Arriva la bocciatura della Corte costituzionale sulla legge della Regione Sardegna n. 20 del 2024, che disciplina l’individuazione delle aree idonee e non idonee alla realizzazione di impianti alimentati da fonti di energia rinnovabile. La Sardegna era stata la prima Regione in Italia a dotarsi di una normativa di attuazione dei decreti ministeriali in materia, successivamente modificati, ma la Consulta ha accolto parte delle eccezioni sollevate dal Governo, che aveva impugnato il provvedimento.

Nel merito, la Corte ha chiarito un principio fondamentale: la qualificazione di un’area come “non idonea” non può tradursi in un divieto aprioristico e assoluto di installazione degli impianti Fer. Un simile automatismo, secondo i giudici costituzionali, finirebbe per precludere l’accesso ai procedimenti autorizzativi semplificati, strumenti previsti dal legislatore statale proprio per accelerare la diffusione delle fonti rinnovabili nelle aree ritenute idonee.

Sulla base di queste considerazioni, la Consulta ha dichiarato l’illegittimità costituzionale dell’articolo 1, comma 5, della legge regionale. Un passaggio particolarmente rilevante della decisione riguarda inoltre la portata retroattiva della normativa sarda rispetto agli atti già in essere.

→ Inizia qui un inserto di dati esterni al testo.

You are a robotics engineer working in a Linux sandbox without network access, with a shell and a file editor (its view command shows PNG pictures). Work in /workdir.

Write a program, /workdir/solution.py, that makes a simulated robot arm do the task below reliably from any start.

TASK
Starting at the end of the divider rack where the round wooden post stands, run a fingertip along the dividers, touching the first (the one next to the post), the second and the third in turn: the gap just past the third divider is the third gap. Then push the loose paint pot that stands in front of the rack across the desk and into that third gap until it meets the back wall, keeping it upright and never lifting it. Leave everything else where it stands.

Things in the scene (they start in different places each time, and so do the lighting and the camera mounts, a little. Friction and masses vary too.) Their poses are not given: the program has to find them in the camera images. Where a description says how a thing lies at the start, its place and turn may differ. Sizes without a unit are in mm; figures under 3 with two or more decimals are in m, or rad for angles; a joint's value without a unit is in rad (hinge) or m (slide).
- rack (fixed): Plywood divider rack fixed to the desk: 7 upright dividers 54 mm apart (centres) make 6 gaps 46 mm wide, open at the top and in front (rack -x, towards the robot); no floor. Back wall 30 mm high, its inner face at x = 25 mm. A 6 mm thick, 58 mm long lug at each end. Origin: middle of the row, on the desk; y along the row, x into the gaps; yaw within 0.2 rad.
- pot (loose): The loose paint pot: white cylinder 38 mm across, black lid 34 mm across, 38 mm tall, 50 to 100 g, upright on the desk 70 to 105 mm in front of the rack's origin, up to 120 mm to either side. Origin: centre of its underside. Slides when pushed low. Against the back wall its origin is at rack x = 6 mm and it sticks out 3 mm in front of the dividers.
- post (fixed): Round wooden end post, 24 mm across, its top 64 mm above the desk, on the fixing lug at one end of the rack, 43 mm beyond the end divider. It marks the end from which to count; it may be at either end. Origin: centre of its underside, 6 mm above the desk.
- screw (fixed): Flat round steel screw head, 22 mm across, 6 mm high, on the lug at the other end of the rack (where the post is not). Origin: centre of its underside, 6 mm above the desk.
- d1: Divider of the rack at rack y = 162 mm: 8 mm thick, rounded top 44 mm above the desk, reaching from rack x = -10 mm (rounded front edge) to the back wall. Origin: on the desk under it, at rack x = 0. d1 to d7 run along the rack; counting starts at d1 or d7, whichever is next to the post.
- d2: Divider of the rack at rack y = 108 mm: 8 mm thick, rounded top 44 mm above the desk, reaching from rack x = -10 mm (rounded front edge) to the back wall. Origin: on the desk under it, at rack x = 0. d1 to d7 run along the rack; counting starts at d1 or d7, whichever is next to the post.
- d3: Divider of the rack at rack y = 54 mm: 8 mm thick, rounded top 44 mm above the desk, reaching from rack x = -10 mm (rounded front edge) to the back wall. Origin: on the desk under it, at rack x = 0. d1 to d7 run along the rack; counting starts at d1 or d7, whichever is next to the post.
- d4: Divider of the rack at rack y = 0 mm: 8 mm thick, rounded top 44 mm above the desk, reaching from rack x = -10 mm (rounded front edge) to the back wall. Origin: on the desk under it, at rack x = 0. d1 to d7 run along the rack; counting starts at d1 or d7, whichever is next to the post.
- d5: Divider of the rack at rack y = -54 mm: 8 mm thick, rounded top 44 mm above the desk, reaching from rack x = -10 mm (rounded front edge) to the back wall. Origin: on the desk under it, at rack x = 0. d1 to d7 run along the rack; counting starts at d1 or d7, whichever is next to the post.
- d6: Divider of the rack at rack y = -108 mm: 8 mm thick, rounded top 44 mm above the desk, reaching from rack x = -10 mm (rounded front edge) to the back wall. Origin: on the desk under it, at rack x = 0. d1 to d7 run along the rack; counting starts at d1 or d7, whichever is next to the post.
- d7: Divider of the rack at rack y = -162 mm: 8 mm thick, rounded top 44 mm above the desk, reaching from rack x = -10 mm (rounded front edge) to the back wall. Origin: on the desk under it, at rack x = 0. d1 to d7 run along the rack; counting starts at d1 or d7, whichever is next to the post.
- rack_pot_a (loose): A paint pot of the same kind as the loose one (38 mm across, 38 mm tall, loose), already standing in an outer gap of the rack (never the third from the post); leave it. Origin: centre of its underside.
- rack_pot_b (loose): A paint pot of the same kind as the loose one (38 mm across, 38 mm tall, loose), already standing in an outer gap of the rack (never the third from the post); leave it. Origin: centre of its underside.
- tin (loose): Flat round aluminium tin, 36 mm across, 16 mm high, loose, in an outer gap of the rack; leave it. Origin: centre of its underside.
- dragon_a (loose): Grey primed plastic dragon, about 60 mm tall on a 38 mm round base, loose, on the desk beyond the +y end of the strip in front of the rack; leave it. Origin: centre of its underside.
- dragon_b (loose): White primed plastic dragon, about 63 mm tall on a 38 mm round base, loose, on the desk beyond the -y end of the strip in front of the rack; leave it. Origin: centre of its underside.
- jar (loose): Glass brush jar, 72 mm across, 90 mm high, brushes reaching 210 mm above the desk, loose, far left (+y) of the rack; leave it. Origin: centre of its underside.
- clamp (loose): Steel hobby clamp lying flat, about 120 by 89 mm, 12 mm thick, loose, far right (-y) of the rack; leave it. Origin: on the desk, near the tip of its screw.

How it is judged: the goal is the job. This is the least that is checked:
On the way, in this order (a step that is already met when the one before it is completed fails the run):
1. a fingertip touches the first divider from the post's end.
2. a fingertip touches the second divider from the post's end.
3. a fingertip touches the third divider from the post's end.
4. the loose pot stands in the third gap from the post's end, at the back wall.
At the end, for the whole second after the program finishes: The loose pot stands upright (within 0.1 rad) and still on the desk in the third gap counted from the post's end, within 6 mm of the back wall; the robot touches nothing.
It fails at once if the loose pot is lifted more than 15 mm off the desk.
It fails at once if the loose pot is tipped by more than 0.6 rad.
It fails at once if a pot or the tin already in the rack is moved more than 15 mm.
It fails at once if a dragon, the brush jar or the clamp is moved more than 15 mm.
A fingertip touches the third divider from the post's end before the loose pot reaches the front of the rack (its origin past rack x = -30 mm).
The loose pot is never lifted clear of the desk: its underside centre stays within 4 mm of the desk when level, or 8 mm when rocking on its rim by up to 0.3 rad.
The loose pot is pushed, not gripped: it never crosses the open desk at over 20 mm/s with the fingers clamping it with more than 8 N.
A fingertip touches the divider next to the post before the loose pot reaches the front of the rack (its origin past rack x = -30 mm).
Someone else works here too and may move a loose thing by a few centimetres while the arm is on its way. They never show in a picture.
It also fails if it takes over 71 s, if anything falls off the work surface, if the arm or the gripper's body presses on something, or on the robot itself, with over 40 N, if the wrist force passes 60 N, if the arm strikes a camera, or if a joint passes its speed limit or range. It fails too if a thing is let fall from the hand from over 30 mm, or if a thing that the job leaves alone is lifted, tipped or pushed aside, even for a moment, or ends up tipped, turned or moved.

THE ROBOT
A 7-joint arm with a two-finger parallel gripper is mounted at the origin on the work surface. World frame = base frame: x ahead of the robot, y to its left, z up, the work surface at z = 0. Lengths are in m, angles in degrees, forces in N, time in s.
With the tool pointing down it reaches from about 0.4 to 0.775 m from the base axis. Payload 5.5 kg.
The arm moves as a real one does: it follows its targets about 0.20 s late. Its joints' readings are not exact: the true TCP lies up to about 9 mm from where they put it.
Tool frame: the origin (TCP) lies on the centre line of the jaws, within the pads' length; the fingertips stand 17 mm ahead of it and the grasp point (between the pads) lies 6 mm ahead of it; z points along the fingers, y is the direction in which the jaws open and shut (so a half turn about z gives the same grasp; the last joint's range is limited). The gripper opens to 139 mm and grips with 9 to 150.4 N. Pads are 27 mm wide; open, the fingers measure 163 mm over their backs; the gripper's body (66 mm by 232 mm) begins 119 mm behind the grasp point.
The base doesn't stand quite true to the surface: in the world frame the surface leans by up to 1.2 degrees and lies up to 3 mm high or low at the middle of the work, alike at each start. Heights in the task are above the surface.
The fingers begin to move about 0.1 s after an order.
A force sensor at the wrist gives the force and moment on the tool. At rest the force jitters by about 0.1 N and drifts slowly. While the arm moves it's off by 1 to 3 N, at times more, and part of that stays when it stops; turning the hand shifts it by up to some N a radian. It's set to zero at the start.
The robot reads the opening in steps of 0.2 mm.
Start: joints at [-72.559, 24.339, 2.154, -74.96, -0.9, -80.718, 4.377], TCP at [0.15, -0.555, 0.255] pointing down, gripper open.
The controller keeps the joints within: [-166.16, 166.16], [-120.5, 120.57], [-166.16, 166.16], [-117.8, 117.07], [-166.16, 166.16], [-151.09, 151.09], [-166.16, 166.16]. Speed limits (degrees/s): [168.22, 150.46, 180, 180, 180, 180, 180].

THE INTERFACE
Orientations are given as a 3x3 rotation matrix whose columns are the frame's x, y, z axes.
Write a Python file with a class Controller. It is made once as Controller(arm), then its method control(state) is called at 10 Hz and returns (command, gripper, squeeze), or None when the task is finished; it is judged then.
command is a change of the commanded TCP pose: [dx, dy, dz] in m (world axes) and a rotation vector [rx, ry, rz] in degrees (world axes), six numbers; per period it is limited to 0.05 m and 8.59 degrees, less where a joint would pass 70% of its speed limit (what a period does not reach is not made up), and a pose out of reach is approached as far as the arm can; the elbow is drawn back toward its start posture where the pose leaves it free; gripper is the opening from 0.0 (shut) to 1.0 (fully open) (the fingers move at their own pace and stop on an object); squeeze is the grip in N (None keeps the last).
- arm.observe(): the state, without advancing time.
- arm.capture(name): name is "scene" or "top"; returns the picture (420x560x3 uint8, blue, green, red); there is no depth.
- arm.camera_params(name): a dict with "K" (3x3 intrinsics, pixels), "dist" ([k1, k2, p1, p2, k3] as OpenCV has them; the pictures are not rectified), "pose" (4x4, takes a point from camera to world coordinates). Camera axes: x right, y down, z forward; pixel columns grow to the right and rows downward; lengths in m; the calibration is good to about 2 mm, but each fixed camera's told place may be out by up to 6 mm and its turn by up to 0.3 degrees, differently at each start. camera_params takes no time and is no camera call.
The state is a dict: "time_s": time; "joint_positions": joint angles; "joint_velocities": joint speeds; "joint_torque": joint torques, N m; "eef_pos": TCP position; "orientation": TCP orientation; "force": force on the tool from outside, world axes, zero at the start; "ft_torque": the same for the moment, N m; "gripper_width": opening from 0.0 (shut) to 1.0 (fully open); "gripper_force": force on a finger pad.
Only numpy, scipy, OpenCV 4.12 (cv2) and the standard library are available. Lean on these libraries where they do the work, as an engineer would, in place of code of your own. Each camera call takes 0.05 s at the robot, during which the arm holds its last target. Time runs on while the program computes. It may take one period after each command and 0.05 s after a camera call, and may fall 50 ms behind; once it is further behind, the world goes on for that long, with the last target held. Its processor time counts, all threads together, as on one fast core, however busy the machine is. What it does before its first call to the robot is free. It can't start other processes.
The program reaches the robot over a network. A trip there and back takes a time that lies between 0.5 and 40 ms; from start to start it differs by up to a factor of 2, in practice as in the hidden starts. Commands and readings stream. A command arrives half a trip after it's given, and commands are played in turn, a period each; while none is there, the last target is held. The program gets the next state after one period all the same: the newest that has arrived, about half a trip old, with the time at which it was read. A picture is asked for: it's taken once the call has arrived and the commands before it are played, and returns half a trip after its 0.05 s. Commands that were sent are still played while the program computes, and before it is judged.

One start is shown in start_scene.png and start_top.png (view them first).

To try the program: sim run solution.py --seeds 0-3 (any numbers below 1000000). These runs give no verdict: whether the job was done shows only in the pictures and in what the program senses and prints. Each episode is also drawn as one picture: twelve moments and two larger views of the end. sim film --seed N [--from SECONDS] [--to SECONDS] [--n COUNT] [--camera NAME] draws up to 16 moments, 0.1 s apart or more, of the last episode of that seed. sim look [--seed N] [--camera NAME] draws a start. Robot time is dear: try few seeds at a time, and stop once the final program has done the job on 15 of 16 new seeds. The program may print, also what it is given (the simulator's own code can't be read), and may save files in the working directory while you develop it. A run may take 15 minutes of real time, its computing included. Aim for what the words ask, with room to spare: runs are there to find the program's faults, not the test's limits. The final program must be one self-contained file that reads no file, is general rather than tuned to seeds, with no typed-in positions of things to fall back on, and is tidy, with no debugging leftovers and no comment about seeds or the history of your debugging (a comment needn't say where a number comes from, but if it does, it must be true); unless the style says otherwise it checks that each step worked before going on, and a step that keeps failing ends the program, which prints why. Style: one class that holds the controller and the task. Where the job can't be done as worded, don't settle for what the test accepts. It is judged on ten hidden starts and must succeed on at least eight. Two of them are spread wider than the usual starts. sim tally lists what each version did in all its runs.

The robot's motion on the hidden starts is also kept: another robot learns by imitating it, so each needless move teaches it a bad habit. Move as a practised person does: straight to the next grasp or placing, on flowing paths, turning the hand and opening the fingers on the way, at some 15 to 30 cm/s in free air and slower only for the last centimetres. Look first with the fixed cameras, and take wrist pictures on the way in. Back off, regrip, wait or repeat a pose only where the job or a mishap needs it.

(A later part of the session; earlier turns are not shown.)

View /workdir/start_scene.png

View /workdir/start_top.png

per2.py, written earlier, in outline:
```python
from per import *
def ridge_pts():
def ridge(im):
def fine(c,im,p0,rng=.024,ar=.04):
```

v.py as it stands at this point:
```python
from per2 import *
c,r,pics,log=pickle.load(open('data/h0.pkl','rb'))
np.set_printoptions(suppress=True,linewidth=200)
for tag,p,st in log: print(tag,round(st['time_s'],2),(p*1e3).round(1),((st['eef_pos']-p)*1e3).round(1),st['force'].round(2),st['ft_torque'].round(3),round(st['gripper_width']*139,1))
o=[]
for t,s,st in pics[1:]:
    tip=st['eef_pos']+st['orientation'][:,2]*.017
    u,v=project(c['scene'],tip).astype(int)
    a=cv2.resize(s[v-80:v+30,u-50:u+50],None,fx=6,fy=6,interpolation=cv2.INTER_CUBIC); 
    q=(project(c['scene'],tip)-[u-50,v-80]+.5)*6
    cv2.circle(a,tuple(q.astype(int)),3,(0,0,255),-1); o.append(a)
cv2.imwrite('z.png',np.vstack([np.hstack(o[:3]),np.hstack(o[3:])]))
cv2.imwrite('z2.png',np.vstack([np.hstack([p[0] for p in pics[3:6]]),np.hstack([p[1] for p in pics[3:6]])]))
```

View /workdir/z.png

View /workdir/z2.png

Secondo la Corte, infatti, la legge regionale non può “travolgere” indiscriminatamente tutti i provvedimenti autorizzativi già rilasciati.

La normativa impugnata prevedeva che le autorizzazioni concesse per impianti ricadenti in aree successivamente qualificate come non idonee fossero prive di efficacia, ponendo come unico limite la “modifica irreversibile dello stato dei luoghi”. Una previsione che, a giudizio della Corte, non risulta giustificata da ragioni di carattere tecnico o scientifico e che si traduce in una limitazione irragionevole del legittimo affidamento degli operatori, oltre a ledere il principio della certezza del diritto.

I giudici hanno inoltre evidenziato come molti operatori abbiano già completato con esito positivo le procedure autorizzative, sostenendo ingenti costi tecnici e amministrativi. Un elemento che rafforza la necessità di tutelare gli atti già formati e di evitare interventi normativi retroattivi capaci di compromettere equilibri giuridici ed economici consolidati.

Con queste motivazioni è stata anche cassata parte dell'articolo 1, comma 2, limitatamente alle parole che estendevano l'applicazione della legge anche agli impianti "autorizzati che non abbiano determinato una modifica irreversibile dello stato dei luoghi". La Corte ha inoltre annullato l'articolo 1, comma 8, che consentiva gli interventi di ammodernamento e potenziamento degli impianti esistenti solo a condizione di non aumentare superfici occupate o, per l'eolico, l'altezza delle strutture.

Accolto anche il ricorso sulla parte dedicata agli impianti off-shore. L'articolo 1, comma 9, che individuava aree marine non idonee, è stato dichiarato incostituzionale perché la normativa nazionale non attribuisce alle Regioni competenze legislative in materia. La Consulta ha poi censurato le presunte misure di semplificazione introdotte dalla Regione per autorizzare impianti FER in aree non idonee.

Le disposizioni dell'articolo 3 (commi 1, 2, 4, 5 e 6) sono state giudicate incostituzionali perché alterano la disciplina statale dell'autorizzazione paesaggistica, che deve restare uniforme su tutto il territorio nazionale.